EBRI concedes, however, it remains unclear how long employees would allow automated escalations to continue before opting out, making it difficult to quantify the true impact on 401(k) accumulations.
Other perks of some plans
Some plans also enable participants to make either pre- or post-tax contributions (the latter generally via a Roth 401(k) plan), helping them establish tax diversification in their retirement plan. Others review their investment options on a quarterly basis to ensure they keep pace with market performance. And still others allow plan participants to begin contributing from day one instead of having to wait for several months.

By ferreting out the features of your own 401(k) plan, you'll be far better positioned to maximize your savings and, if necessary, lobby for change, says Chipain.
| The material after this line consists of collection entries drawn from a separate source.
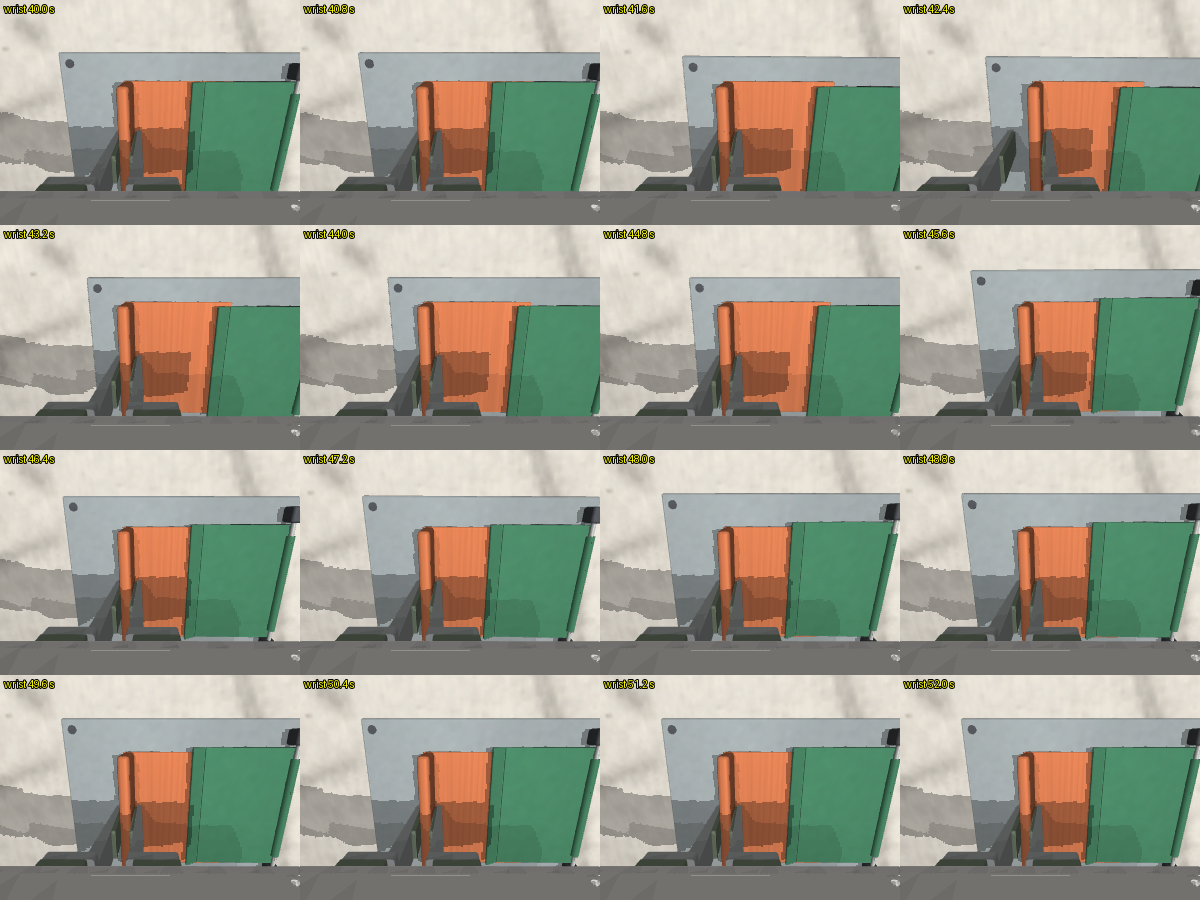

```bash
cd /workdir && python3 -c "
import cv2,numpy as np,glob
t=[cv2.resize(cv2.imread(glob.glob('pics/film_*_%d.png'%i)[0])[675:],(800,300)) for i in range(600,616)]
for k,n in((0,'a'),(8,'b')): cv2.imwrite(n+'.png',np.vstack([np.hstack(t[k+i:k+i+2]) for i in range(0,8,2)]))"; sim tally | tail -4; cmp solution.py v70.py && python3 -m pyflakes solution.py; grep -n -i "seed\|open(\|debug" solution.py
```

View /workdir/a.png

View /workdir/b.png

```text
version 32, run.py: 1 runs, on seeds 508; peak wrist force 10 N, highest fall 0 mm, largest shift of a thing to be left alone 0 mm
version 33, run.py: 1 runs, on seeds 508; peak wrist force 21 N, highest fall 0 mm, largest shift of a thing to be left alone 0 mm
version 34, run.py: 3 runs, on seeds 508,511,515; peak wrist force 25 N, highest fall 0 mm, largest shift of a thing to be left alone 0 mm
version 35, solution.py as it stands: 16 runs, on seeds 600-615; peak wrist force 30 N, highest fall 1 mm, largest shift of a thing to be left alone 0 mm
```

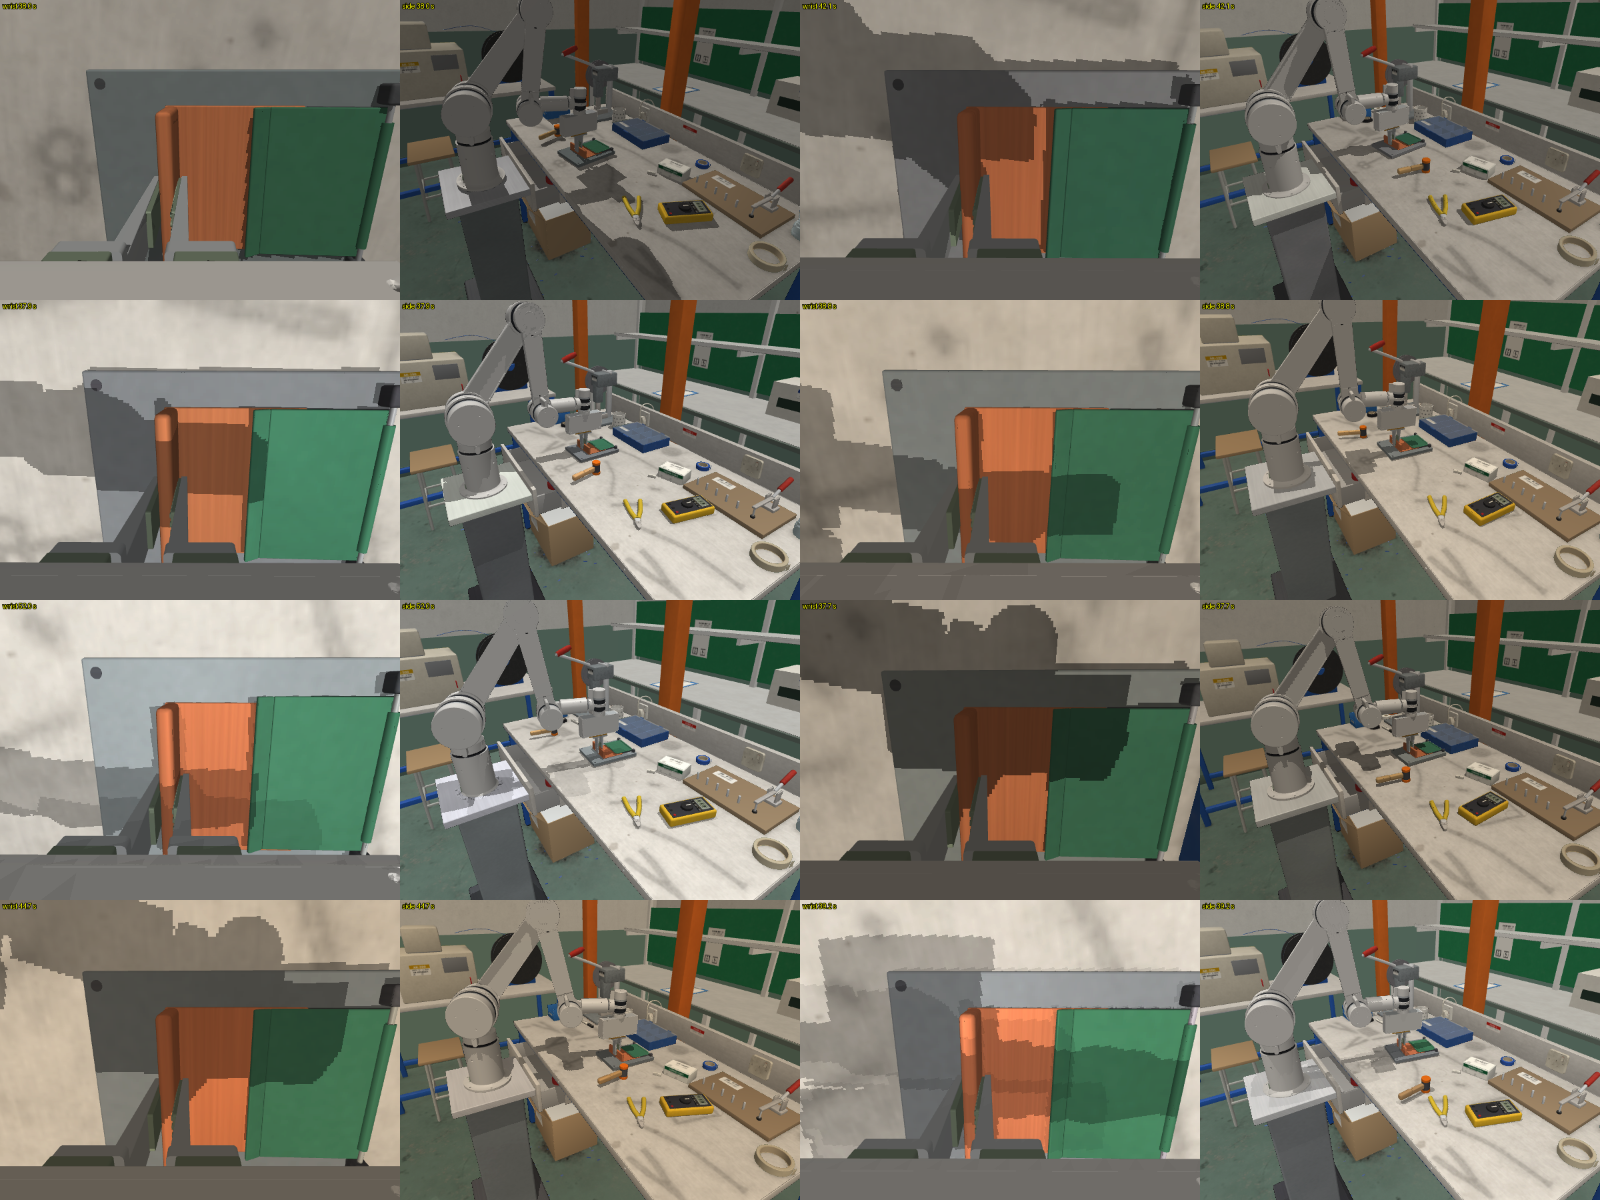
"That way, the employees can say, 'Hey, Mr. Employer, we really love working here, but do we really have the best plan out there for us?'" he says, noting employers don't always evaluate their investment options as often as they should. "Employers pass many of the fees along to the employees, so they don't have any skin in the game anymore, and that's part of the problem."

You can ask your employer to switch to a plan with lower fees or well-designed target-date funds, he adds.

Or you can ask for a selection of very inexpensive index funds to get broad exposure to the market while paying as little as possible for it.